Immunofluorescence in an expanded nucleus shown in blue, yellow and purple colours on a black background

An imaging method reveals various proteins (blue, yellow and magenta) inside the nucleus of a human connective-tissue cell.Credit: Ajay Labade, Zachary Chiang, Caroline Comenho and Jason Buenrostro

Researchers are queuing up to try a powerful microscopy technique that can simultaneously sequence an individual cell’s DNA and pinpoint the location of its proteins with high resolution — all without having to crack the cell open and extract its contents. Imaging DNA and proteins inside intact cells provides crucial information about how these molecules work together.

The method’s developers have already used it to study how ageing might alter the way that proteins in the nucleus interact with chromosomes. As the body ages, they found, changes in these nuclear proteins could suppress gene activity.

“This paper is really extraordinary,” says Ankur Sharma, a cancer biologist at the Garvan Institute of Medical Research in Sydney, Australia, who was not involved in the study but is keen to use the approach to study cancer cells and described it as “phenomenal” on the social-media platform, X.

The method, called expansion in situ genome sequencing, was described in a preprint1 posted on bioRxiv on 26 September. It has not yet been peer reviewed.

DNA packaging

The approach could be particularly useful to researchers who are studying how DNA is wound around proteins and stuffed into the nuclei of cells — and how the location of genes within that morass can affect their activity. We can think of DNA as “a linear string of information that has to be squished and organized inside a 5-micron-sized cell nucleus”, says Jason Buenrostro, a geneticist at Harvard University in Cambridge, Massachusetts, and an author of the preprint. “There’s a lot of information in how that folding happens.”

To extract that information, Buenrostro and his colleagues blended two previously reported methods. One feeds the cell a special enzyme for copying DNA, together with a suite of fluorescently tagged DNA components to be incorporated, one by one, into the growing DNA strands. By reading the sequence in which the fluorescent tags are added, researchers can determine the sequence of fragments of the genome2.

Small multi-coloured dots make up the shape of an oval on a black background

The new imaging technique can also be used to display genomic information. Each colour represents a different chromosome in the nucleus of the same connective-tissue cell shown above.Credit: Ajay Labade, Zachary Chiang, Caroline Comenho and Jason Buenrostro

Researchers have long known how to label proteins with tags to track their locations. But the resolution of light microscopy is limited by the wavelength of light, which makes it difficult to distinguish fluorescently tagged strands of DNA or proteins that are very close together. This poses a particular problem in the narrow confines of the nucleus.
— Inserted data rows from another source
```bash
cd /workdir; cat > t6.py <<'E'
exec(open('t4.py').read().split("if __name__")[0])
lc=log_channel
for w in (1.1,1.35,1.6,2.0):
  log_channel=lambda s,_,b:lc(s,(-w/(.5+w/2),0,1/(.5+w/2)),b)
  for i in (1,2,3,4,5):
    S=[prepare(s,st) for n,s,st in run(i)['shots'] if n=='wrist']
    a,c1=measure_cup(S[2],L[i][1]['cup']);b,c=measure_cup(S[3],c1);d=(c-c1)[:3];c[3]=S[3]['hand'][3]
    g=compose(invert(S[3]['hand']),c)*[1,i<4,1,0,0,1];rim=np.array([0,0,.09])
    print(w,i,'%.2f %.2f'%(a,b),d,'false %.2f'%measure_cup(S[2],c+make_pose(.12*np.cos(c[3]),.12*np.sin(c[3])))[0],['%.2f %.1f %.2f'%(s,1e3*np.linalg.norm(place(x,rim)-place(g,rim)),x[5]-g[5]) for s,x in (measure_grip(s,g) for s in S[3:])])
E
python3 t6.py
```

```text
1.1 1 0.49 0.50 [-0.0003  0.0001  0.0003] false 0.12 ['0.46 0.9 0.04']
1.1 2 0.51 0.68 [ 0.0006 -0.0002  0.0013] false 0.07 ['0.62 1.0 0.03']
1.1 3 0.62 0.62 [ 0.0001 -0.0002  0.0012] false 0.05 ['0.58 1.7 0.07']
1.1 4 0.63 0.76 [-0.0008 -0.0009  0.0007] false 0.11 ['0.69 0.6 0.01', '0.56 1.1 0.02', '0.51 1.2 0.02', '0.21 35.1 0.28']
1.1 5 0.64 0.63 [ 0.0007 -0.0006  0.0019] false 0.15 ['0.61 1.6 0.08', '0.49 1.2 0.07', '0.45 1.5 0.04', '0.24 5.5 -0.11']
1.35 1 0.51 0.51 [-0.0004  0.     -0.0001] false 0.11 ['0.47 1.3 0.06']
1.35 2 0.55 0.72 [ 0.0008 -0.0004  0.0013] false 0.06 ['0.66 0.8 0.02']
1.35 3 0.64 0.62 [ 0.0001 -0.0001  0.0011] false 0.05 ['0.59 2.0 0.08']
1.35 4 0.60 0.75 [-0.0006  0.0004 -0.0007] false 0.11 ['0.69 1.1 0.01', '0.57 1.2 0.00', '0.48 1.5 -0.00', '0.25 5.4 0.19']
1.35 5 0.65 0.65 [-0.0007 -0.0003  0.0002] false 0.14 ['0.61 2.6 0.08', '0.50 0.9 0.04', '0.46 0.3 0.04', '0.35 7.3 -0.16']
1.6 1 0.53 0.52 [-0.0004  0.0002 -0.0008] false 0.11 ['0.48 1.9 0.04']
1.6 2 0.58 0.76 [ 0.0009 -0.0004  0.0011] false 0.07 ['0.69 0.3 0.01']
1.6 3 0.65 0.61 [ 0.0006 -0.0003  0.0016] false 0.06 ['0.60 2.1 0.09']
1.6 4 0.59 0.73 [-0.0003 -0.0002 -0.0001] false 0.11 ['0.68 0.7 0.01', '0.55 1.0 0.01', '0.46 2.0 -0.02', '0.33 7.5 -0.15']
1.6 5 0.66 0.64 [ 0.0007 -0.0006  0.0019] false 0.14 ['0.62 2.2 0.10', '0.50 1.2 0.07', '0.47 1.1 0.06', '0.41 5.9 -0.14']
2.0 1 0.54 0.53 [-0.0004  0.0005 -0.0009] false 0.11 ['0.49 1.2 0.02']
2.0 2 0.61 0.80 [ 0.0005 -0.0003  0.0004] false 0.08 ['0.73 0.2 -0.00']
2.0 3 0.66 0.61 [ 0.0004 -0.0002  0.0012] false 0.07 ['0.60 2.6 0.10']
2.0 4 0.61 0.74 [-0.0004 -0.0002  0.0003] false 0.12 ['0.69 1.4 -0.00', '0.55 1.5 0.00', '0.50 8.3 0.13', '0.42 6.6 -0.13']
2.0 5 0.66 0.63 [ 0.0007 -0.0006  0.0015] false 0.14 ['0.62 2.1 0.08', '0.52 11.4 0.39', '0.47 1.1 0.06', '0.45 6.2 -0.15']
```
So the team added another method called expansion microscopy3. This technique relies on a gel that permeates cells and then swells when it absorbs water — much like the filling in disposable nappies. As the gel expands, it pushes molecules further apart, making it easier to distinguish one protein molecule from another.

The marriage of the two methods allowed Buenrostro’s team to study interactions between proteins and genes in the cells of people with Hutchinson–Gilford progeria syndrome, a genetic condition that results in premature ageing. This condition is caused by mutations in proteins called lamins, which are usually found at the periphery of cell nuclei. The researchers confirmed previous results suggesting that in individuals with progeria, these abnormal lamins intrude into the interior of the nucleus, where they seem to alter the typical arrangement of chromosomes and suppress gene activity. Similar abnormalities were present in skin cells from a 92-year-old donor who did not have progeria.

Information goldmine

Expansion in situ genome sequencing is the latest in a series of methods that are allowing researchers to collect an increasing amount of data from individual cells. The ultimate goal is to develop an approach to detect nearly any protein or metabolite in the cell, says Thierry Voet, a geneticist at the Catholic University of Leuven in Belgium.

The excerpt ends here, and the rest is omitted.